Who needs to change, the French? Or the immigrants? And why should the French change when the immigrants can't vote? And if the immigrants can't vote, what do the French have to lose by voting in the Front National?

That's what scares me about the polling. The most rosy poll results are paved with answers from people with good intentions but secret shames.

You can buy a lot of good will as an American here in Paris, when someone asks, "How's Trump?" by dropping your head in misery. Gets laughs. And when it does, I don't say, "don't laugh." Because that would lead to me saying, "Oh, you think it can't happen here? I guess you better laugh while you can."

Of course, no one has talked about building a wall of the Donald Dump variety here.
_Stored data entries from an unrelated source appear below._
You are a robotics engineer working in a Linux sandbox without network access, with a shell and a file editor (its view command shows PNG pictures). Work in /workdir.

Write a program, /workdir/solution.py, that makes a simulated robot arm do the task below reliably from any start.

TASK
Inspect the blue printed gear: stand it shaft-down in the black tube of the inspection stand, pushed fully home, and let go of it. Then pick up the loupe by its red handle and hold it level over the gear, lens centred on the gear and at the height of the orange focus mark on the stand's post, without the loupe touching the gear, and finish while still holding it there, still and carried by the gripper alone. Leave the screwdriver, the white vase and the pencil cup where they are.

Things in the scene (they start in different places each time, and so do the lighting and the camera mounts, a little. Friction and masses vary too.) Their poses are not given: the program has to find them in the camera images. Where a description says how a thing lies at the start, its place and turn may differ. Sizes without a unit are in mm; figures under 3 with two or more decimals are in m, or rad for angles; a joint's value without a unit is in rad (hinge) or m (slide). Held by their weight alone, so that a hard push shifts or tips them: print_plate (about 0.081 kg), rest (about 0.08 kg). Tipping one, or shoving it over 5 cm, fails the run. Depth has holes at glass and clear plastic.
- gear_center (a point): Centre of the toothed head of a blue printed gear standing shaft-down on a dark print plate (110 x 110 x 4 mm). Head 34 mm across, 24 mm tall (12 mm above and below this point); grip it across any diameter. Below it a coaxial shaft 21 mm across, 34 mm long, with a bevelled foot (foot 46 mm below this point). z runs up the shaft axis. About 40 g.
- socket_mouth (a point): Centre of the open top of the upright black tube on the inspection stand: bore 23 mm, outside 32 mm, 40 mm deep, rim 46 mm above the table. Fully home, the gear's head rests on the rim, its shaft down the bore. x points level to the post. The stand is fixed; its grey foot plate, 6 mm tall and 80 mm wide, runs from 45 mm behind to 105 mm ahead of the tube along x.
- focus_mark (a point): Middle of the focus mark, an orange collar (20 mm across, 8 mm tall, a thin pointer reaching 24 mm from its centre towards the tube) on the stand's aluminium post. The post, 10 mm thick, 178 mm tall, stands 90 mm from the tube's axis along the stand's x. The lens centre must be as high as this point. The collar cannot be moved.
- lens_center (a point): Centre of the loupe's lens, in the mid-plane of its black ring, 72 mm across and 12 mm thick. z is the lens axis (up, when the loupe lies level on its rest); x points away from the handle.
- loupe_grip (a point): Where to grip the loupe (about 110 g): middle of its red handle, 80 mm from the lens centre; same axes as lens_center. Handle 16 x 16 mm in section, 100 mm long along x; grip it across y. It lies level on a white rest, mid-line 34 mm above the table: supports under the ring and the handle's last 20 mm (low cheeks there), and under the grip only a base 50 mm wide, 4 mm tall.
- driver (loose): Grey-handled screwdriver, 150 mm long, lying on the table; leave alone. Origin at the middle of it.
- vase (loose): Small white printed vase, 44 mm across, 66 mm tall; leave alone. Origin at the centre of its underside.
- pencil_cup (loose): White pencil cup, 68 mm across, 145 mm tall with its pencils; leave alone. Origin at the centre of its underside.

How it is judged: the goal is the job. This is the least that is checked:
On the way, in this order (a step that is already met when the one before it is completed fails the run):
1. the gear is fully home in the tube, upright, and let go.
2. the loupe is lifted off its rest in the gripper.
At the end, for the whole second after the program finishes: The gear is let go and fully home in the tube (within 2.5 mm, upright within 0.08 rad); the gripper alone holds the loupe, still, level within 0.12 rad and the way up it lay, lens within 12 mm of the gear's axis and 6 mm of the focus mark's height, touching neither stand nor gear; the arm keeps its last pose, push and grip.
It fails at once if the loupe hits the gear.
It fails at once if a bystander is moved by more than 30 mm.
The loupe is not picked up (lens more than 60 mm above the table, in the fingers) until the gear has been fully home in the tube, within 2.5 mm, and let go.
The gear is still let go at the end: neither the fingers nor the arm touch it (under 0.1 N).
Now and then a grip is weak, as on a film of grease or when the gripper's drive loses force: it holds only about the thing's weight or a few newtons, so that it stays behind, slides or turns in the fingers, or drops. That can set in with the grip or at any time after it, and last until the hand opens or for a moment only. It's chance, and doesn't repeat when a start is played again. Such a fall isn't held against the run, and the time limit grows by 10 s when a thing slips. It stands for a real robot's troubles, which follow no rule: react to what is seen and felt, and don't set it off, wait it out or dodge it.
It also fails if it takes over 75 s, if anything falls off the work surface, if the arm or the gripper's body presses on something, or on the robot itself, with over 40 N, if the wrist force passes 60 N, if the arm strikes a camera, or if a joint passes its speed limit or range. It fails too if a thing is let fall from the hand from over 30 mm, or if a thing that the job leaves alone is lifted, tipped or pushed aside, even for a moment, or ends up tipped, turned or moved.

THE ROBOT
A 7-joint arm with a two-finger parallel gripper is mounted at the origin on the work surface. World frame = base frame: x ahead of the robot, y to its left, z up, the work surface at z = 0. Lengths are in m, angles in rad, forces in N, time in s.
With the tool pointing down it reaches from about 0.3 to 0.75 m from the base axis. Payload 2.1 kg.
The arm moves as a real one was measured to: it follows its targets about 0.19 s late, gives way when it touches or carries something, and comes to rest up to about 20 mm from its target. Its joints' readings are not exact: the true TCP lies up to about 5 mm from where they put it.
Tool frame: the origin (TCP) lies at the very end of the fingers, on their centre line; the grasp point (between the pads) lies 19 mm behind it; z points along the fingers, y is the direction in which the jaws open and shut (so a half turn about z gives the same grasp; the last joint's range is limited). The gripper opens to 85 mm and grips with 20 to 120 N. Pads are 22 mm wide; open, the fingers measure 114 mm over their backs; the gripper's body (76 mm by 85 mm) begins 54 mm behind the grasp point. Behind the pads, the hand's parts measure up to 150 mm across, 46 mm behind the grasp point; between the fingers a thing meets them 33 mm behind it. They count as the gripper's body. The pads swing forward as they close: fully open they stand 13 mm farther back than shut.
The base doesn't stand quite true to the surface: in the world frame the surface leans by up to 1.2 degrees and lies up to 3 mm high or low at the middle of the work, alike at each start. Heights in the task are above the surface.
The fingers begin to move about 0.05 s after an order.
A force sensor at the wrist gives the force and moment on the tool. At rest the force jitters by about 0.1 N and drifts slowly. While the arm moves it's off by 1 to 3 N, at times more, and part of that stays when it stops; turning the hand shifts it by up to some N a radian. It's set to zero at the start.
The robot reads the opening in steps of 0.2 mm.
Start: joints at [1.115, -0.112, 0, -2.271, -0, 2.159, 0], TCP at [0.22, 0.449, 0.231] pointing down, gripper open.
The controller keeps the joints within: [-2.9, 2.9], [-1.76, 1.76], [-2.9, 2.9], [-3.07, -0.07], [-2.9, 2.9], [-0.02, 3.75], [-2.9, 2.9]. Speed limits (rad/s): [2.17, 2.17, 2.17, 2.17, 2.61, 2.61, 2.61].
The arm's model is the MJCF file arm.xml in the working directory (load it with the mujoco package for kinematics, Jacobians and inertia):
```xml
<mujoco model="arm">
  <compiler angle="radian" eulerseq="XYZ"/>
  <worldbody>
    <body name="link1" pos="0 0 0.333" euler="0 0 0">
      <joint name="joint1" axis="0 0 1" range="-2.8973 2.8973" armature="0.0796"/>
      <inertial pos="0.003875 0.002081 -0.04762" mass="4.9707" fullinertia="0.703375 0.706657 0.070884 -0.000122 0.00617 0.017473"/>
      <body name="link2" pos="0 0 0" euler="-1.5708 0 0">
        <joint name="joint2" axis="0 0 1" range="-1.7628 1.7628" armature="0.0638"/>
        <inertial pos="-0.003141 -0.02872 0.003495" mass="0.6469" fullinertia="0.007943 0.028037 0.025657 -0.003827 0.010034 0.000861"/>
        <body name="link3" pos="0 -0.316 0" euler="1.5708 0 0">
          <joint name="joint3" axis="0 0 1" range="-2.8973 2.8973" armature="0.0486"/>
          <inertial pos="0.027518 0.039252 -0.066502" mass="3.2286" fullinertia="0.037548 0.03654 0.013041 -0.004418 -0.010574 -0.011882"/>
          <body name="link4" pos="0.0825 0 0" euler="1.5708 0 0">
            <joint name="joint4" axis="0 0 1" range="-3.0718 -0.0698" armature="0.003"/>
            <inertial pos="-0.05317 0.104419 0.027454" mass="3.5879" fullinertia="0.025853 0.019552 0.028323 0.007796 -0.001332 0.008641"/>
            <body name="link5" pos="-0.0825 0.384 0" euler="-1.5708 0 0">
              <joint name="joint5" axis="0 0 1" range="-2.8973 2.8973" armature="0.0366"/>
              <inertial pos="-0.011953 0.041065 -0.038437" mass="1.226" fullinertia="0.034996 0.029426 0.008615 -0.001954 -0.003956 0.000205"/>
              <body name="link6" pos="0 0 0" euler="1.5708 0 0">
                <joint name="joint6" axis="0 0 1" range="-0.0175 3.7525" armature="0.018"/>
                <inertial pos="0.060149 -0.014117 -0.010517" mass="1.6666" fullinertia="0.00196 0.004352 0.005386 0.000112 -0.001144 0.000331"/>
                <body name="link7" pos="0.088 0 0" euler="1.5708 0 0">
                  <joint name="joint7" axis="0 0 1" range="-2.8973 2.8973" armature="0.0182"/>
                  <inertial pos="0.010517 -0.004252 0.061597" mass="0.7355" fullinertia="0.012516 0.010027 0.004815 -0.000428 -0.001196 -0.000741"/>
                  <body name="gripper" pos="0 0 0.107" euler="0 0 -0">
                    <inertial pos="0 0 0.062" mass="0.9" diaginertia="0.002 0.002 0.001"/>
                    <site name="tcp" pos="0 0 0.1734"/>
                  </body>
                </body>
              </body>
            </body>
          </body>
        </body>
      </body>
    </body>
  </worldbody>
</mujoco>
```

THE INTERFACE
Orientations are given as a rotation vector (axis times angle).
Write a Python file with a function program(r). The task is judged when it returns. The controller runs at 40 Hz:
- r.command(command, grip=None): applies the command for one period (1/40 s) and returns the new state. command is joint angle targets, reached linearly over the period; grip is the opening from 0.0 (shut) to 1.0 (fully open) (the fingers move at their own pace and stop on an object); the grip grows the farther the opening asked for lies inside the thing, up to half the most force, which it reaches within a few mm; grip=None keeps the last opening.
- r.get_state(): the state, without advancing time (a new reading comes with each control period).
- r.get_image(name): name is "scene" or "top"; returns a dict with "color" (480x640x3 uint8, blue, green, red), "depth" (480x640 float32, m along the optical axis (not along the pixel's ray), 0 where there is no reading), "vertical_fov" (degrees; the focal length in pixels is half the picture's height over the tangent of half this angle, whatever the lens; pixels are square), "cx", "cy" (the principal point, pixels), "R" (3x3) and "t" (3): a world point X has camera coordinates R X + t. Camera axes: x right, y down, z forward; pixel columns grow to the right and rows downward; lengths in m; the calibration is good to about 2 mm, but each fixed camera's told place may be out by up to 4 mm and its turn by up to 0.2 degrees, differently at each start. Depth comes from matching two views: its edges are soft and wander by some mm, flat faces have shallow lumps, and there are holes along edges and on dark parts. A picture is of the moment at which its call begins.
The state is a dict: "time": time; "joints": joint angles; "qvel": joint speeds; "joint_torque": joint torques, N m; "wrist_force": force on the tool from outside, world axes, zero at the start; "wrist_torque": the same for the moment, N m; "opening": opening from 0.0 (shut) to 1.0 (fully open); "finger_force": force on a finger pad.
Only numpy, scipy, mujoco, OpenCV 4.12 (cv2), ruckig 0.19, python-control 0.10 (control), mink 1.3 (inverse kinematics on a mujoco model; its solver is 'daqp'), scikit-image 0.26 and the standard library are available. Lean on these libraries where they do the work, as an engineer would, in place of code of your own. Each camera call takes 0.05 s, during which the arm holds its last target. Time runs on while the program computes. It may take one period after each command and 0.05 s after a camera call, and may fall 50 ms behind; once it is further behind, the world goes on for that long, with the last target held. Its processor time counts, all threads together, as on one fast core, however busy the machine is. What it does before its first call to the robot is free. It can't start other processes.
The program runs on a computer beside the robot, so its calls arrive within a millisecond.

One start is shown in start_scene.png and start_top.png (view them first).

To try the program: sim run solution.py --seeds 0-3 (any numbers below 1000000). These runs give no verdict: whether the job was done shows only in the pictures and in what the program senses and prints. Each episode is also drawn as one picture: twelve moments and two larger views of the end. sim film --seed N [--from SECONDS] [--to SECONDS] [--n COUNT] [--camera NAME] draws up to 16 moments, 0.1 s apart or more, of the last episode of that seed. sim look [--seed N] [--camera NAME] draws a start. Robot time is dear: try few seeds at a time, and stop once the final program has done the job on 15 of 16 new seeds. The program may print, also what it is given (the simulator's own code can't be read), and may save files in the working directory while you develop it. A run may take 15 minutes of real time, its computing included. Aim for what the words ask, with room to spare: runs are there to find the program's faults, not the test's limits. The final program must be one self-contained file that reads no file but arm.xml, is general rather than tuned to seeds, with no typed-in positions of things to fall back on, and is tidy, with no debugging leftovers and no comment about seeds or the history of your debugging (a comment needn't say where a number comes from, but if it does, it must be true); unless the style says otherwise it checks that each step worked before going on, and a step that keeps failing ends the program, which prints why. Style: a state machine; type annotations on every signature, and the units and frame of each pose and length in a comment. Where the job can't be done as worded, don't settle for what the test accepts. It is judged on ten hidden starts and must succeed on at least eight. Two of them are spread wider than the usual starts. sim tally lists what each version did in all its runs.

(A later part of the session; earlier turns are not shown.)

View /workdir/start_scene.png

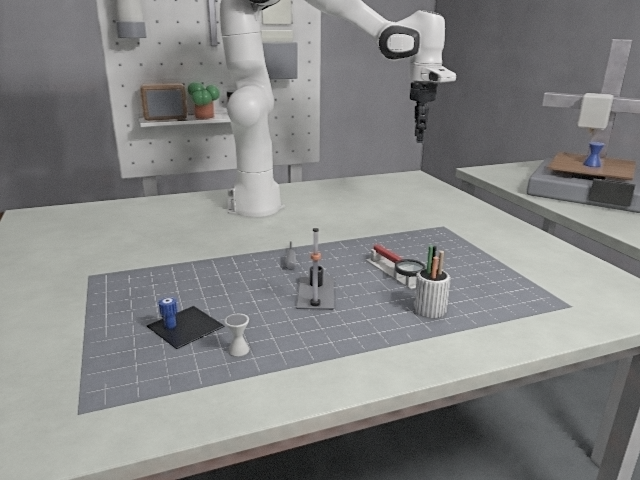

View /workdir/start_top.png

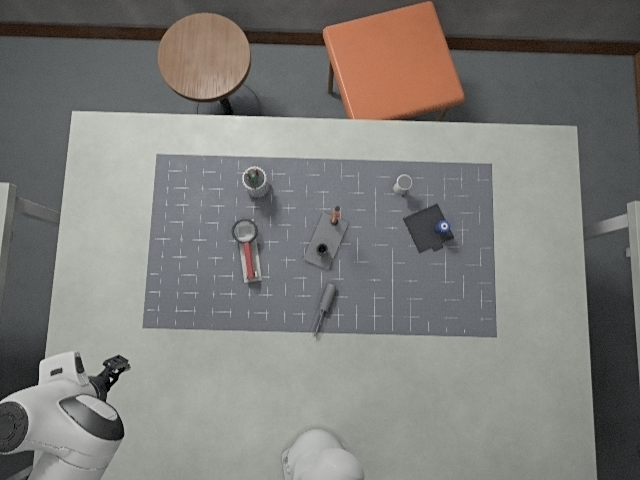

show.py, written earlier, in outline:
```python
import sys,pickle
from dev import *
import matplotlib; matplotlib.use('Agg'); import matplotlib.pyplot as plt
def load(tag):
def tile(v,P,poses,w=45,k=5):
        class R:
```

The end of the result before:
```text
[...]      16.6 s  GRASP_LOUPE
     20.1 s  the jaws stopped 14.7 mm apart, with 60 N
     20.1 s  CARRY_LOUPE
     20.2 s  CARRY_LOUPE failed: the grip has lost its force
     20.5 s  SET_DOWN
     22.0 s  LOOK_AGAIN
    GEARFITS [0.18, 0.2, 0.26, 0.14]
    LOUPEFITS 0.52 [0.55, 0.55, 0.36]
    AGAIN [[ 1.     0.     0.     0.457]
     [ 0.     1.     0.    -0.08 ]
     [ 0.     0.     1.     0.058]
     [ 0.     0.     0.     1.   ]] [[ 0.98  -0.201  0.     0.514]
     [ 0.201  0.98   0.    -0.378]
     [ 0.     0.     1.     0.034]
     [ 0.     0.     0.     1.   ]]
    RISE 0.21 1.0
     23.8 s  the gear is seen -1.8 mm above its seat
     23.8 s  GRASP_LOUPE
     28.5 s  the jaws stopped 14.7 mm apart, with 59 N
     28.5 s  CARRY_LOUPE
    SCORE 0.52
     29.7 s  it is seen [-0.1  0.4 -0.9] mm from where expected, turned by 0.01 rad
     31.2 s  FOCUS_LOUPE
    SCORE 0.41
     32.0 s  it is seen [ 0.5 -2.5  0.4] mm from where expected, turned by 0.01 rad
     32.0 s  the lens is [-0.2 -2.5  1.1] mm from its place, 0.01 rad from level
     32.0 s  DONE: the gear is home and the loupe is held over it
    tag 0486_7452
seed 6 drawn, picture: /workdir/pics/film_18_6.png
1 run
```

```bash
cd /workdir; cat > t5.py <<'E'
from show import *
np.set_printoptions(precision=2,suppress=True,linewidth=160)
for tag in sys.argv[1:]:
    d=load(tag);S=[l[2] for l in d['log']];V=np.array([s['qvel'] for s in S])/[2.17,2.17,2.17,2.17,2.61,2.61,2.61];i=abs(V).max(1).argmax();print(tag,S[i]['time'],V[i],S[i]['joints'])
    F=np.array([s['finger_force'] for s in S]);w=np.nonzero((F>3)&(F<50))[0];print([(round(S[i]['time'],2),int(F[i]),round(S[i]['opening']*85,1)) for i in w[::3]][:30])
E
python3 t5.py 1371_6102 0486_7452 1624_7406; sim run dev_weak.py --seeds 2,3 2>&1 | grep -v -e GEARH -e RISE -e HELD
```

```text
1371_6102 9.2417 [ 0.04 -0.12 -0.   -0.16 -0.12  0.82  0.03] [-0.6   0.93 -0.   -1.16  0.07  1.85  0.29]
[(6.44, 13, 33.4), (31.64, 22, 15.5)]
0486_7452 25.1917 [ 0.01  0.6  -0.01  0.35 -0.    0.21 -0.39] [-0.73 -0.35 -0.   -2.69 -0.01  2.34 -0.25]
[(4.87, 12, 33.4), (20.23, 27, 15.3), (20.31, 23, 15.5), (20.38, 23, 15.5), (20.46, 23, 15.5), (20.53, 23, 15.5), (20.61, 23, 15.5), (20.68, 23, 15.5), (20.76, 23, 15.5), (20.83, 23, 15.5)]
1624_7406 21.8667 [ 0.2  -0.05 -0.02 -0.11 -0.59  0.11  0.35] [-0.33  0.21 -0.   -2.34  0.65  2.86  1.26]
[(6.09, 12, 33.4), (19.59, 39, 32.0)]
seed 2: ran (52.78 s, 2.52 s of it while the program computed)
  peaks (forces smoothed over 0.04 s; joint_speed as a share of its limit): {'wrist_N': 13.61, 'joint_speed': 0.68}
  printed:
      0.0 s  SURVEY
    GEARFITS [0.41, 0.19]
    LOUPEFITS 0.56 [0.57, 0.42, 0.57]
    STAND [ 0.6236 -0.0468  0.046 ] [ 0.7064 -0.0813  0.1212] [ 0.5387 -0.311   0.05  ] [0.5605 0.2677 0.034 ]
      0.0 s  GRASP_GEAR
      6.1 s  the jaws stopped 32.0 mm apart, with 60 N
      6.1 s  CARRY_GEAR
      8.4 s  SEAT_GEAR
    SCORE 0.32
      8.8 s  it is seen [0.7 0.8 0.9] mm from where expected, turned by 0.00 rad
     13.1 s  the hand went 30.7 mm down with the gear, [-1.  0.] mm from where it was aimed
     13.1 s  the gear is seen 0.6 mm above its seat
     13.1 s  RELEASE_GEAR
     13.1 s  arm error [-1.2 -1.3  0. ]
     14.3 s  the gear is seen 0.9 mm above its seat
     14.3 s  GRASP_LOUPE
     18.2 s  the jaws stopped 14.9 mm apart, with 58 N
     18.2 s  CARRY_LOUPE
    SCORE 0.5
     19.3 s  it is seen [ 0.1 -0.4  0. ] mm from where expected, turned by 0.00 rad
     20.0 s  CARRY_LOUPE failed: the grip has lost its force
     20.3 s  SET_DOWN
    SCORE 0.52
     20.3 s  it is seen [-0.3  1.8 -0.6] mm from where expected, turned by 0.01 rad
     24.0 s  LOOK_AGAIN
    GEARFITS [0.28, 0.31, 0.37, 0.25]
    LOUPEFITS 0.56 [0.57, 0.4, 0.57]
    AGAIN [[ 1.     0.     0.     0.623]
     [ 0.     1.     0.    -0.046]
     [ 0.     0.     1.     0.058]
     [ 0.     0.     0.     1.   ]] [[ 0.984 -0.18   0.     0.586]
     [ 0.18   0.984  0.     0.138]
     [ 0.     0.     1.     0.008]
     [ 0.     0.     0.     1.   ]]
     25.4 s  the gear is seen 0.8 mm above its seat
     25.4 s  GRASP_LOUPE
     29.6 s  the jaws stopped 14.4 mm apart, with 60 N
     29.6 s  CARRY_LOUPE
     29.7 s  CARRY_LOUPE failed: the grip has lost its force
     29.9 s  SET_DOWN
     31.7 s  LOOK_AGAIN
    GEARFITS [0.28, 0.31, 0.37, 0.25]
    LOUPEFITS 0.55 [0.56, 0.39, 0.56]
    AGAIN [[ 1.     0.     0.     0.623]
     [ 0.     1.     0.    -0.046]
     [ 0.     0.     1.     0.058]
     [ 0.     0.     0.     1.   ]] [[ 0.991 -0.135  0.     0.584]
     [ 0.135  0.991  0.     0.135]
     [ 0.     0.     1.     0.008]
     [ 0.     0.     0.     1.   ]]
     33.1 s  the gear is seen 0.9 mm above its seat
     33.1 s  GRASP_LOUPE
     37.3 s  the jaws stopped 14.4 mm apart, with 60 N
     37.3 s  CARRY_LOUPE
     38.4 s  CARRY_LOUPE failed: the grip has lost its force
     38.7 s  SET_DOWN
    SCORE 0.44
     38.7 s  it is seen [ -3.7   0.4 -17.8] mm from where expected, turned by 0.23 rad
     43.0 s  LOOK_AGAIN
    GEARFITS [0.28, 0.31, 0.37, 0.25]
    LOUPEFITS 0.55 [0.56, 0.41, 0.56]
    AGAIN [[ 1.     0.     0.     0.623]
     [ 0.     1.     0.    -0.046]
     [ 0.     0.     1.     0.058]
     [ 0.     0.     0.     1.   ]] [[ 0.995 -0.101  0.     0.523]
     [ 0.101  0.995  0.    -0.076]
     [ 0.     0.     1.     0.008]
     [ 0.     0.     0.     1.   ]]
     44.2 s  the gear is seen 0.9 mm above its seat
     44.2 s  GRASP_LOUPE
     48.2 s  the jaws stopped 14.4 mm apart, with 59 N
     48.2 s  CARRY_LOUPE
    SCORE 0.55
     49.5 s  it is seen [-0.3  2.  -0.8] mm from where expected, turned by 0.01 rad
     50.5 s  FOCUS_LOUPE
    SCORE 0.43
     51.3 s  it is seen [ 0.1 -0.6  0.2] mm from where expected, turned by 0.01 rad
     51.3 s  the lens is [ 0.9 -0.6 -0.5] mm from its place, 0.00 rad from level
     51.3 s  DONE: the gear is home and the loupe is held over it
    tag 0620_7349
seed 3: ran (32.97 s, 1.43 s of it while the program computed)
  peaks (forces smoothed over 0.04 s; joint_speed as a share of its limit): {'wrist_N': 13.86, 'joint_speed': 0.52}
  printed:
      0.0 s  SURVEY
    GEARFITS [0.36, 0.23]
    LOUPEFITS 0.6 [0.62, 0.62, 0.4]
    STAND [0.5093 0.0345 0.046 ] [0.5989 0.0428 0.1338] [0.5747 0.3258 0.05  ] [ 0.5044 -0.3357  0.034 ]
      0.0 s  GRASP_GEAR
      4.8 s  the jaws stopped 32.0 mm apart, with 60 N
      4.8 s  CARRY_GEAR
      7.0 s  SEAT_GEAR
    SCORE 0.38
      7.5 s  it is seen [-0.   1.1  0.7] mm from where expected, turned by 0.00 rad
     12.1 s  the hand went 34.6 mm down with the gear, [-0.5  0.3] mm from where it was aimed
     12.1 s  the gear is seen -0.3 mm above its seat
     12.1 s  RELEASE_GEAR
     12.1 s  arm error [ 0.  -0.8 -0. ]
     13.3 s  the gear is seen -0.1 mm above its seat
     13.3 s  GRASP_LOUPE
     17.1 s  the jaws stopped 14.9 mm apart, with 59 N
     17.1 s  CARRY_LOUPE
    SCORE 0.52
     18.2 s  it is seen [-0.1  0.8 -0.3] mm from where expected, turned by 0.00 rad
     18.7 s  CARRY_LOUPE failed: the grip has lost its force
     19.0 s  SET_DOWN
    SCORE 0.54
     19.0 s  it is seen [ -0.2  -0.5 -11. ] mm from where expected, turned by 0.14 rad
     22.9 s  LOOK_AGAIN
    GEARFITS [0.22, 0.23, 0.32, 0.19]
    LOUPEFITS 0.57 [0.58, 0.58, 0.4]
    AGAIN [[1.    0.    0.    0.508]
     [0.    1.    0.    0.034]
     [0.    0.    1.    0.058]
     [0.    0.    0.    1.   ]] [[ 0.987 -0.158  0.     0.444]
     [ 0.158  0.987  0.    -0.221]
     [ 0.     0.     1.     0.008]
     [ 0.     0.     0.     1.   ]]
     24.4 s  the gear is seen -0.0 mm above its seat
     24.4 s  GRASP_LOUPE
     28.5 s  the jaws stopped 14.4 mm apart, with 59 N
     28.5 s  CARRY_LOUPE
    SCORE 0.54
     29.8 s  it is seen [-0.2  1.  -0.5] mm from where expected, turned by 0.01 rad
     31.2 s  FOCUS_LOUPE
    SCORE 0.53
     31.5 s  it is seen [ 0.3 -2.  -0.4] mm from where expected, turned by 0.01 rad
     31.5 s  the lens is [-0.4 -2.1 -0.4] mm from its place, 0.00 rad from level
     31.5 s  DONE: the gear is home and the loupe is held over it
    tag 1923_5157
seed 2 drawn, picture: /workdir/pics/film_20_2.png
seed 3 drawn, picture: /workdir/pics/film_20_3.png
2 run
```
Not since my old friend Rabelais, who insisted that the strongest wall to protect Paris would be made of alternating male and female sex parts, because they possess a great deal of strength in and of themselves, and when joined are the most difficult building blocks to wrest asunder.

Life. Love of life, enjoying life, is another traditional French value. Don't laugh. It might sound facile, but it is a peculiarly French type of appreciation, and it's very contagious. I think it's also a kind of Lebanese and maybe North African type of appreciation, that the different appreciations have melded pretty well. If we can build a wall of that against the hate seemingly rising from every corner of the world, we might have the last laugh.

I'll be able to comment more cogently, I assume, when I'm no longer drinking every day and fighting jetlag.

This has been the Moment of Truth. Good day!